But in the 1990s, the world was more willing to intervene. The United Nations rallied behind more than 25,000 American troops, who embarked on a multibillion-dollar mission to beat back the gunmen long enough to get food into the mouths of starving people.
Contrast that with what happened last week. At a lackluster famine summit meeting in Nairobi, Kenya, Ethiopia’s prime minister, Meles Zenawi, proposed to forcefully establish humanitarian corridors, so that food aid could be delivered to Shabab-controlled areas. Few Western donors were enthused.
“There’s no mood for intervention,” said one American official, who was not authorized to speak publicly on the matter. “People remember what happened in the 1990s. ‘It doesn’t work’ was the conclusion.”
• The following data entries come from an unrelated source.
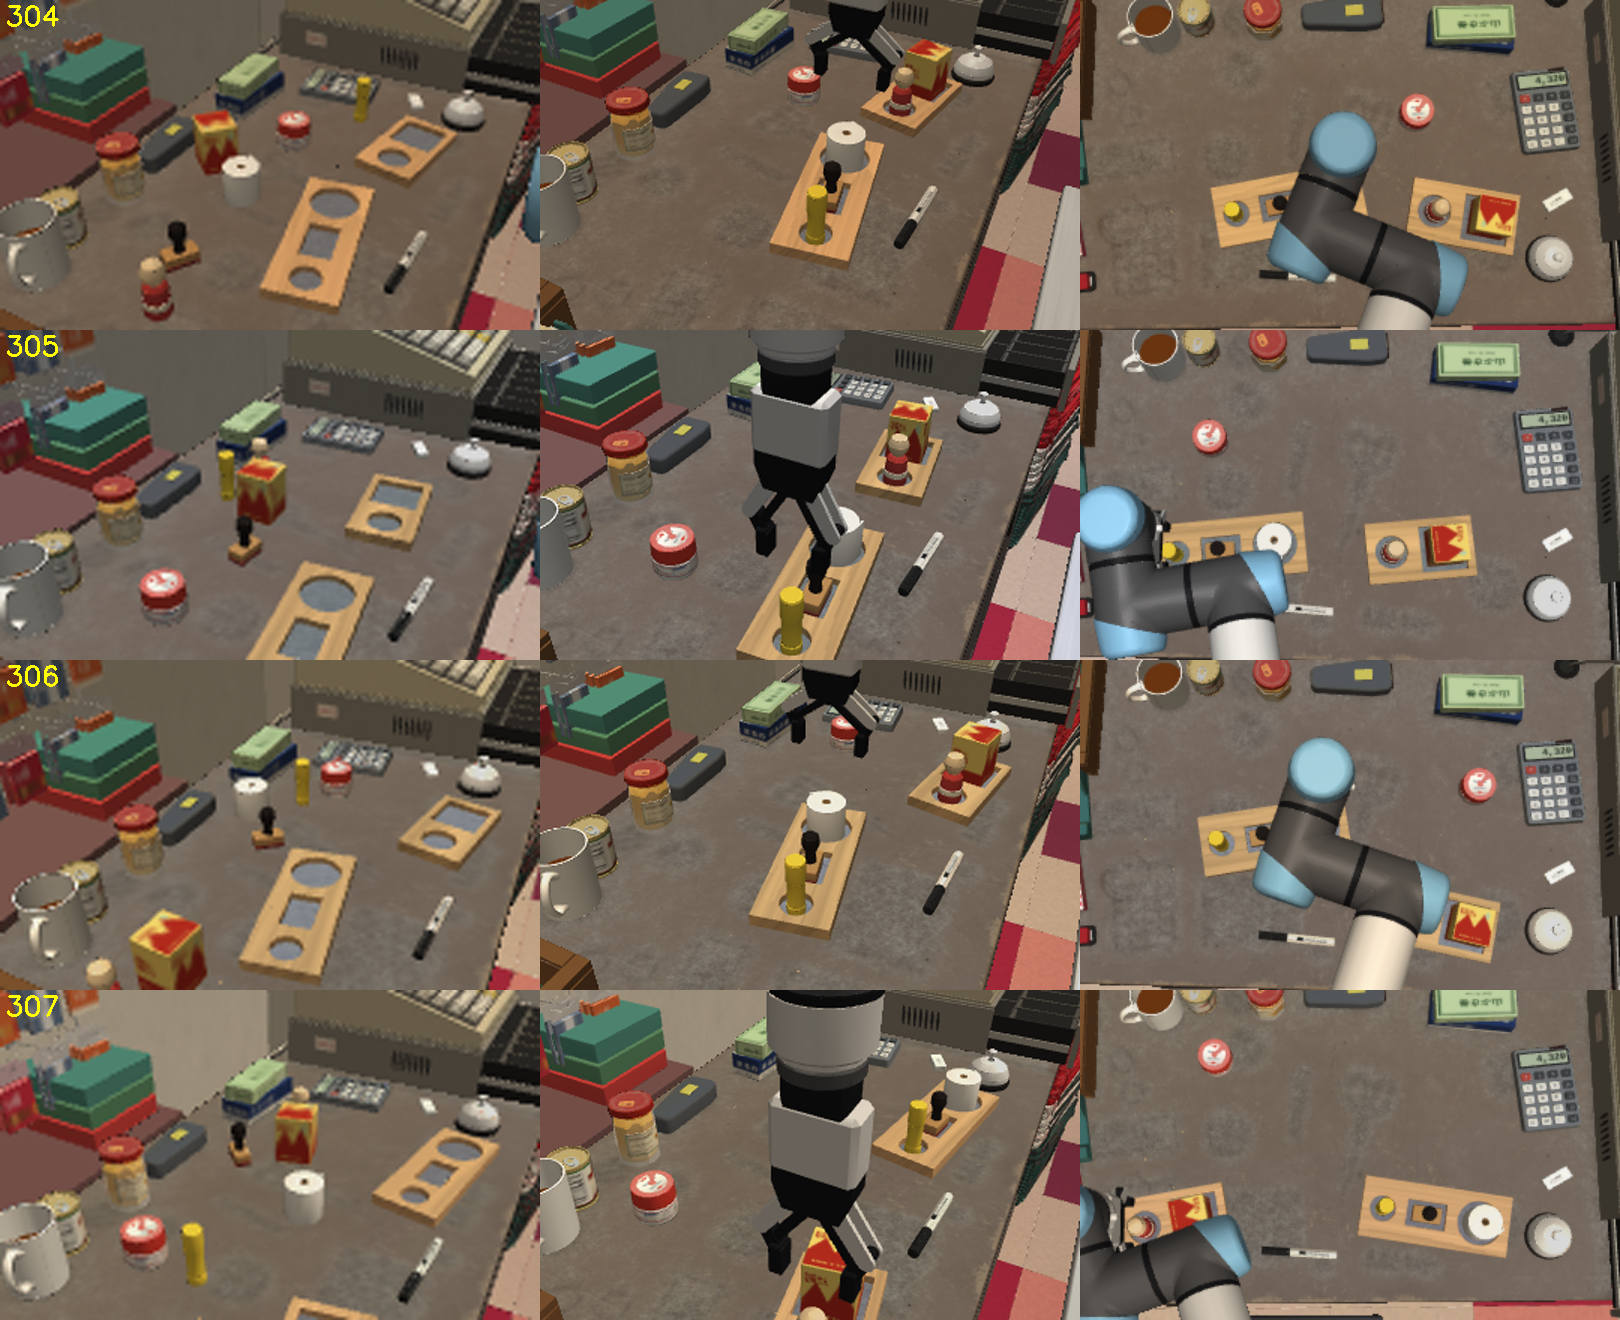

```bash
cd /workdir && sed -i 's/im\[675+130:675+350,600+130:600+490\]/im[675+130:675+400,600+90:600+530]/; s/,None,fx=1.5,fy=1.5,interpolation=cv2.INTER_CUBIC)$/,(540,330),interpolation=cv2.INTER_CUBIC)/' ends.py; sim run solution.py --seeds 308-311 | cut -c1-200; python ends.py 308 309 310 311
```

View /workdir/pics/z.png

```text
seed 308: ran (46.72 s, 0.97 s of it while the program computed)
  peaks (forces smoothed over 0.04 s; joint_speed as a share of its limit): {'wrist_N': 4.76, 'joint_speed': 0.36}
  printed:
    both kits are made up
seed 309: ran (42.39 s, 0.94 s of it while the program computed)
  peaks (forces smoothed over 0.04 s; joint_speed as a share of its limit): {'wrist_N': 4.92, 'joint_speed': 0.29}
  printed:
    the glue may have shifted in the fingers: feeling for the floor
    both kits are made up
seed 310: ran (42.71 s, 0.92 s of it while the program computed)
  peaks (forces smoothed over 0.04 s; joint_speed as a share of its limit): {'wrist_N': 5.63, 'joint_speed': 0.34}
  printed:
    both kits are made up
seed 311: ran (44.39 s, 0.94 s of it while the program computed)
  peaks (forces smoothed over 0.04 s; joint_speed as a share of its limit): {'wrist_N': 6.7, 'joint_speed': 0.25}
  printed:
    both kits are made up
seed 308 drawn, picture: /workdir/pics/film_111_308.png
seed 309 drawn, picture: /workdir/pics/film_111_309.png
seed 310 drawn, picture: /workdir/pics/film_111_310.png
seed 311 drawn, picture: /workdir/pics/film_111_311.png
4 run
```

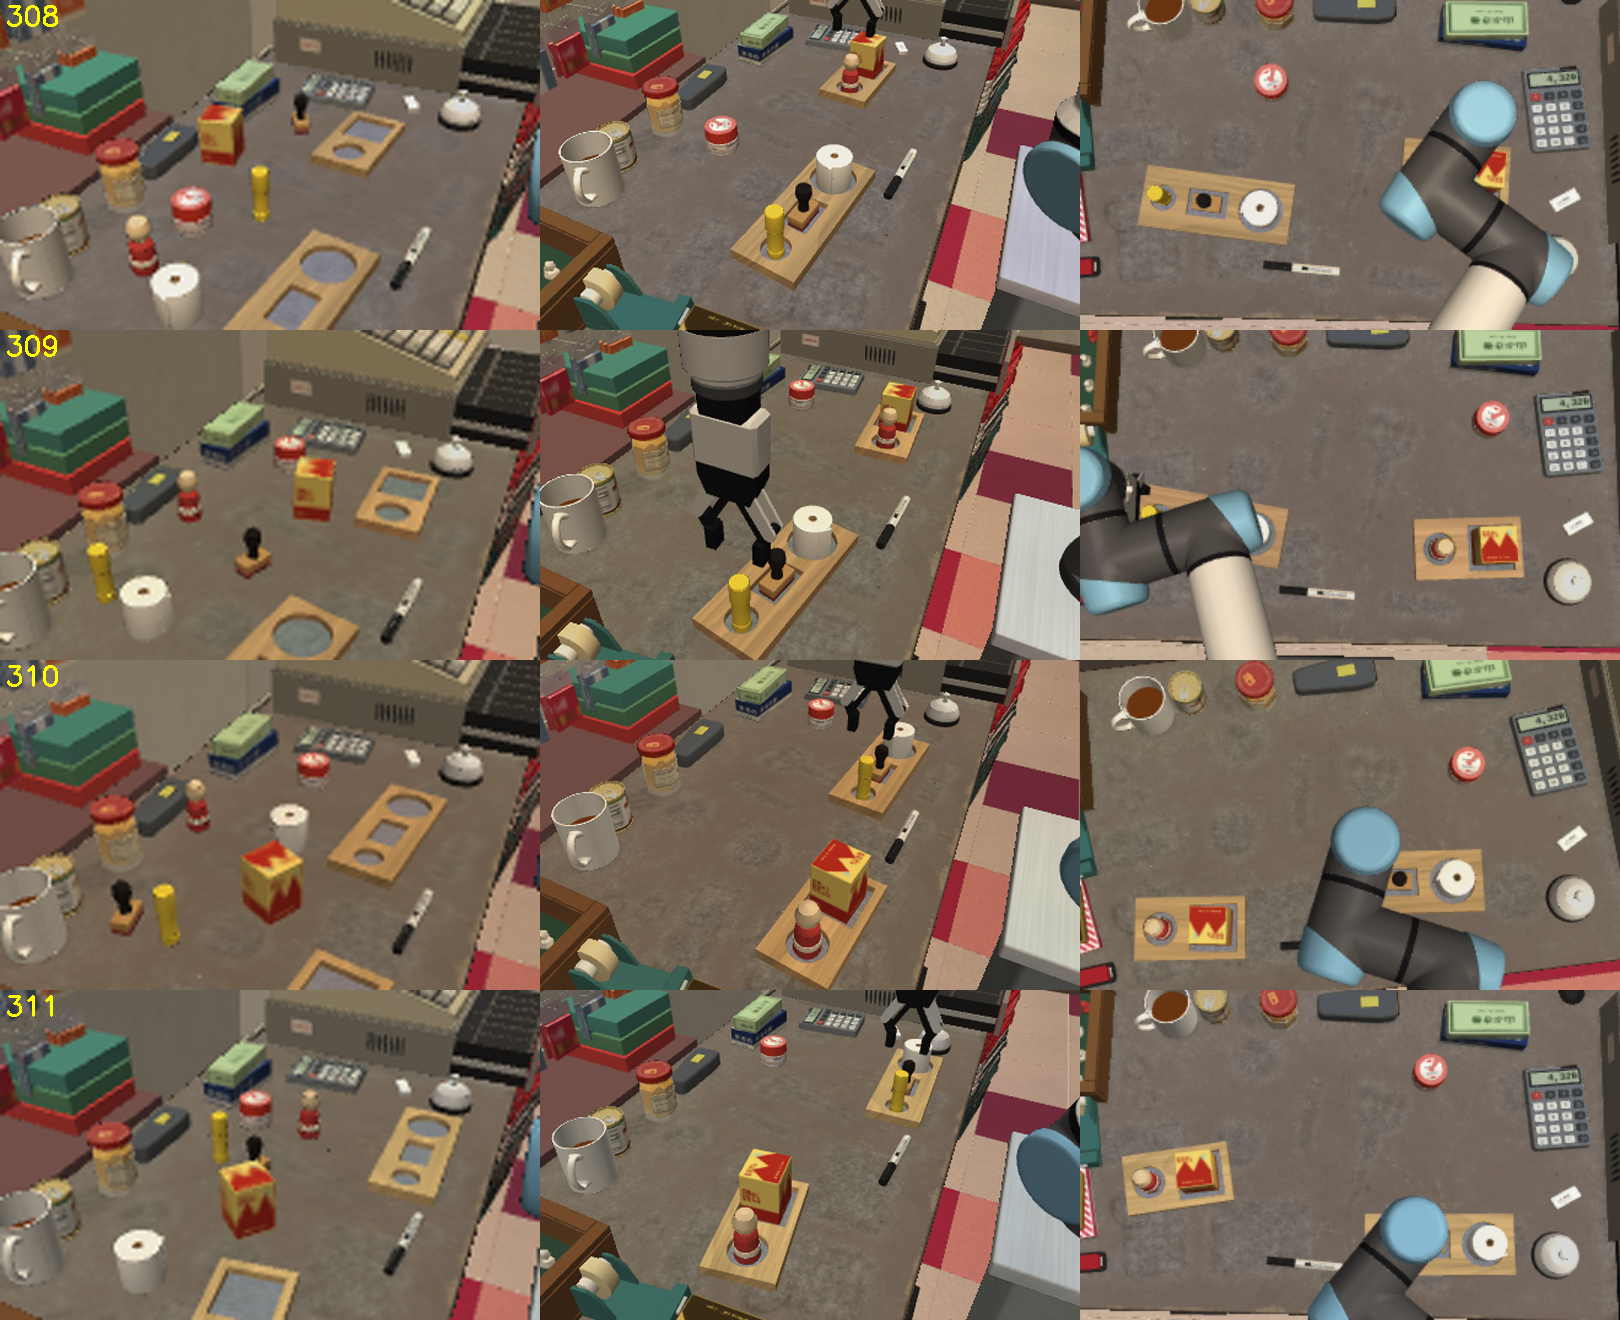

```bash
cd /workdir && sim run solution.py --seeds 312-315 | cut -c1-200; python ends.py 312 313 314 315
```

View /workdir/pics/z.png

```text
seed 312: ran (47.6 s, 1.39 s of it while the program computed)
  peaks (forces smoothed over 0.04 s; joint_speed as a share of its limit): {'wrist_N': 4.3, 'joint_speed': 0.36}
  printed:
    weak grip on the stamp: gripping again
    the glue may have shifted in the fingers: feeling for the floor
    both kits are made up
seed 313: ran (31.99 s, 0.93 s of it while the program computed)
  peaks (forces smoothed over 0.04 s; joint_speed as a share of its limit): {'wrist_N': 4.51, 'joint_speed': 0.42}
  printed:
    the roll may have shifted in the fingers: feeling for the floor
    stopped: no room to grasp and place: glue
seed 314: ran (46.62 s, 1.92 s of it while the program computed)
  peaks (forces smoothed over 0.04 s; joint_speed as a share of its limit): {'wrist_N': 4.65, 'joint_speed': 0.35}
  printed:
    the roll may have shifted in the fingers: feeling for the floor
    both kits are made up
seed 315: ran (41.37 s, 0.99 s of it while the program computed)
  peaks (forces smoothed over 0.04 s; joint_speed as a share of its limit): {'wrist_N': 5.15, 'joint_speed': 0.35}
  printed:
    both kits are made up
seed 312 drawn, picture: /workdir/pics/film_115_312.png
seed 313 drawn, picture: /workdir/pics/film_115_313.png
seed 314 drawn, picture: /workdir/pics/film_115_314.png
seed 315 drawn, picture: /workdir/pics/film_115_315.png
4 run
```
Foreign military force, analysts say, has never succeeded in solving Somalia’s problems and it is not going to solve them now. This famine is not just about the Shabab’s blocking food aid. It is about a broken state and the human wreckage it is causing.
Take Mogadishu, the capital. The Shabab more or less pulled out in August, leaving Somalia’s transitional government in control of large swathes of the city, including the sprawling camp for displaced refugees. But government “control” — and that term seems more aspirational than meaningful — does not translate into a smooth aid operation. Instead, government soldiers have looted aid trucks and shot starving people.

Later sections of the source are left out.